只有角落里博山炉中燃烧的龙涎香,还在发出极其细微的“劈啪”声。
荆轲瞪大了眼睛,满脸错愕地看着近在咫尺的赢尘,仿佛看着一个疯子。
公孙丽也是一脸的难以置信,她甚至忘记了哭泣,呆呆地看着这个前一秒还在无情嘲讽他们、下一秒却向他们抛出橄榄枝的秦国公子。
“你……你说什么?”
荆轲咽了一口唾沫,声音因为极度的震惊而变得有些结巴。
“你……你要招揽我?”
荆轲觉得这个世界简直太疯狂了。
“赢尘,你是不是疯了?”荆轲忍不住后退了半步,像看怪物一样看着赢尘。
“我是卫国人!我的师傅,是死在你们秦国铁骑之下的公孙羽!我刚才在潜龙堂,还信誓旦旦地说要找你报仇,要杀你!”
“而你,堂堂大秦的公子,竟然要招揽我这个对你恨之入骨的敌人?你就不怕我假意投诚,然后找机会一剑刺穿你的喉咙吗!”
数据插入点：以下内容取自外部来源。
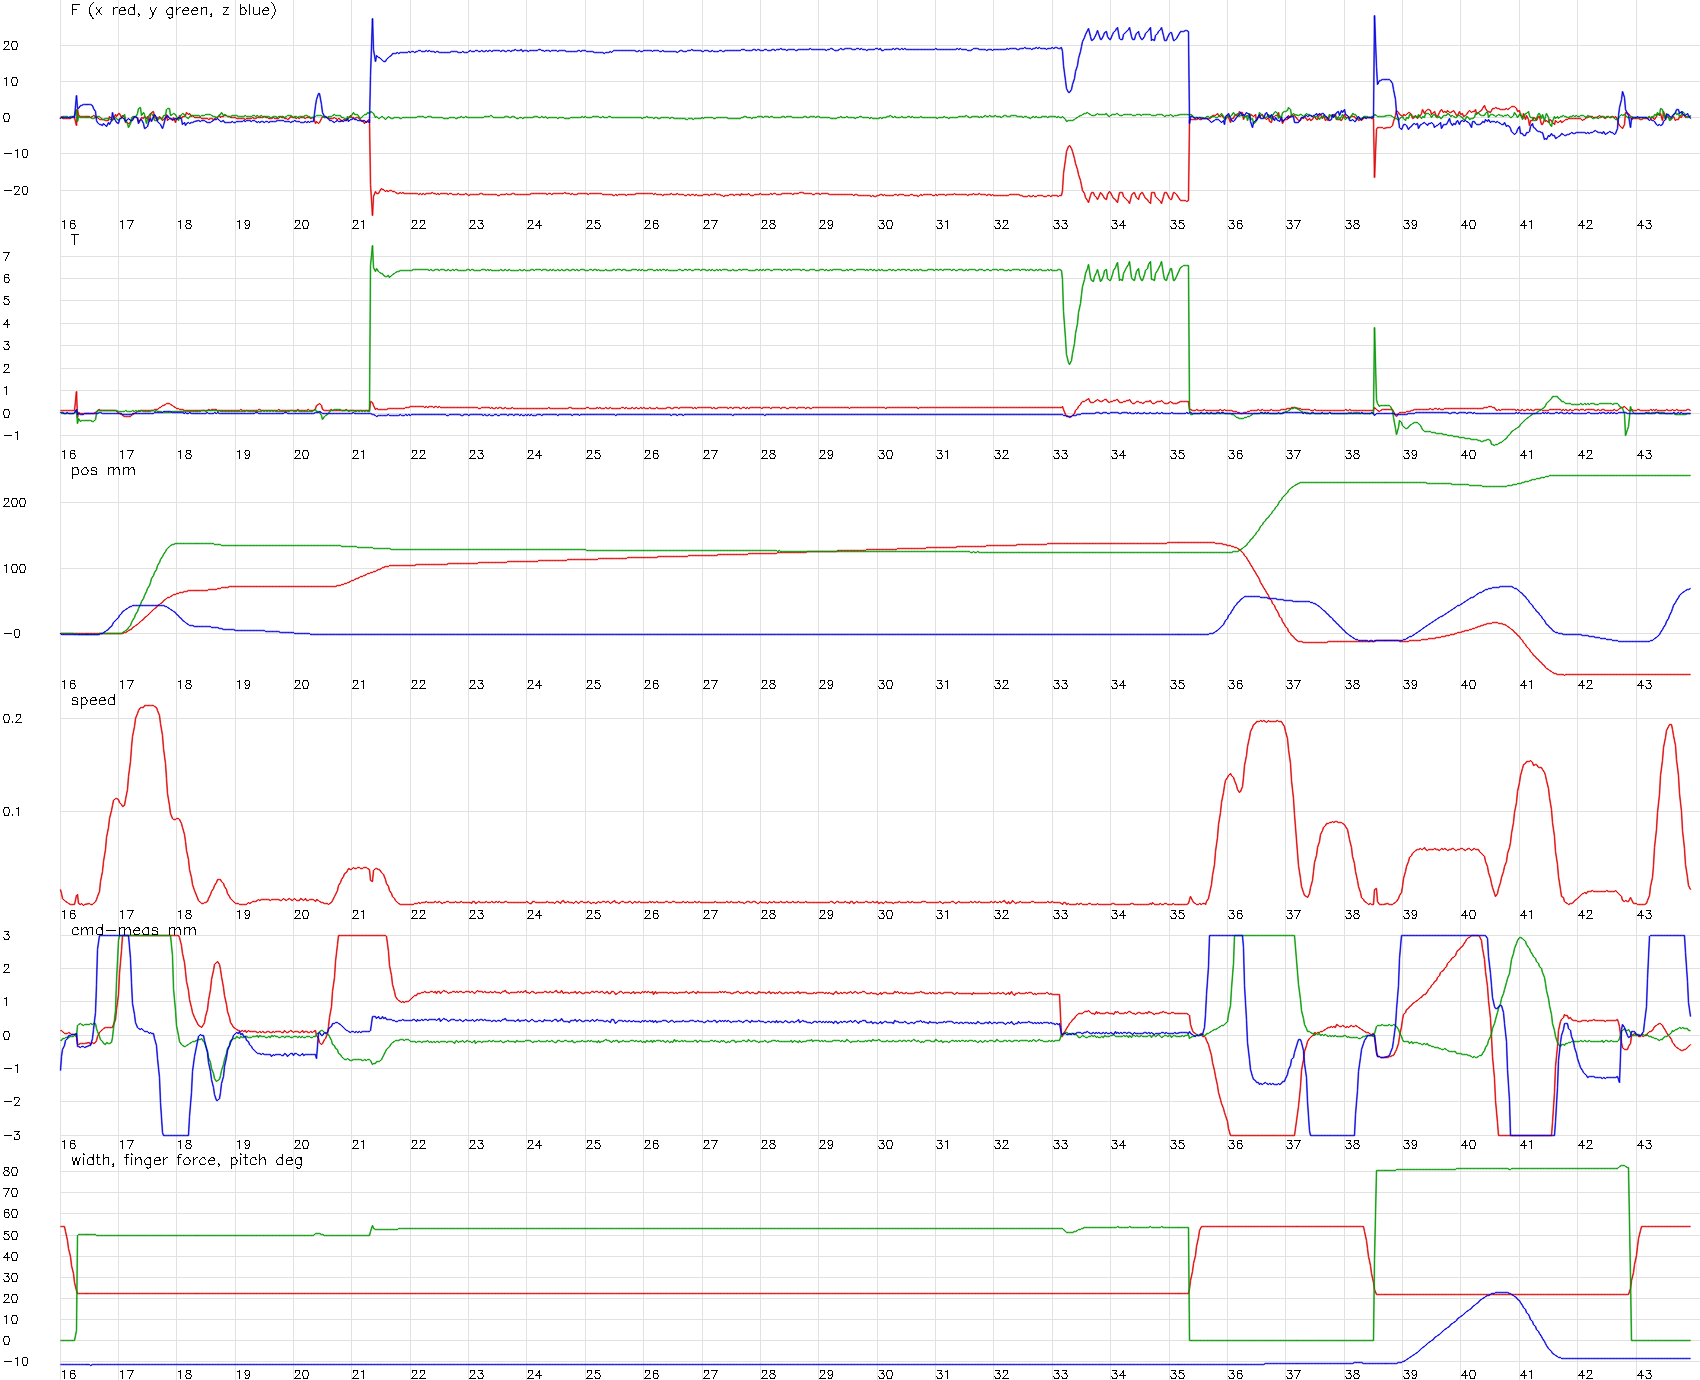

荆轲的质问声在包厢里回荡,每一个字都充满了不可思议和荒谬感。
面对荆轲的质问,赢尘却没有丝毫的恼怒,他反而极其放松地笑了起来。
“怕?本公子的字典里,从来就没有这个字。”
赢尘转过身,走到窗边,一把推开了雕花的木窗。
窗外,是新郑城繁华的街道,车水马龙,人声鼎沸。
“荆轲,你太高看你自己了,也太小看本公子了。”
赢尘背对着荆轲,望着窗外的芸芸众生,声音中透着一种掌控一切的自信与霸气。
“你恨我,恨秦国,这很正常。因为我们是征服者,而你们是被征服者。”
“但仇恨,并不能当饭吃,也不能变成保护你师妹的盾牌。”
赢尘转过身,目光灼灼地盯着荆轲。
“我之所以招揽你,是因为我看中了你的潜力和你对承诺的看重。你是一把还没有开锋的绝世好剑,只要经过合适的打磨,你就能成为这世上最锋利的利刃。”
“至于你说的刺杀……”
赢尘轻篾地笑了笑,指了指站在自己身后的惊鲵和焱妃。
“只要你的剑够快,本公子的项上人头,你随时可以拿去。”
“但前提是,你得有那个本事。”
赢尘重新走回桌前,双手按在桌面上,身体前倾,死死地盯着荆轲的眼睛,抛出了他最后的筹码。
“添加不良人,奉我为主。”
“我给你最顶级的剑术秘籍,给你取之不尽的修炼资源,让你在最短的时间内,成为这天下最顶尖的剑客!”
“更重要的是……”
赢尘的目光越过荆轲,落在了公孙丽的身上。
“只要你成为不良人的一员,只要你一天不背叛我,我赢尘在此立誓,这七国天下,无论是王侯将相,还是江湖草莽,谁若敢动公孙丽一根汗毛,我便灭他满门,诛他九族!”
“这是我以大秦公子给你的承诺。”
赢尘的声音如同洪钟大吕,在包厢内轰然炸响,震得荆轲和公孙丽耳膜嗡嗡作响。
“现在,告诉我你的答案。”
“是带着你的师妹继续像丧家之犬一样流亡,随时准备迎接那些隐藏在黑暗中的野兽的撕咬?”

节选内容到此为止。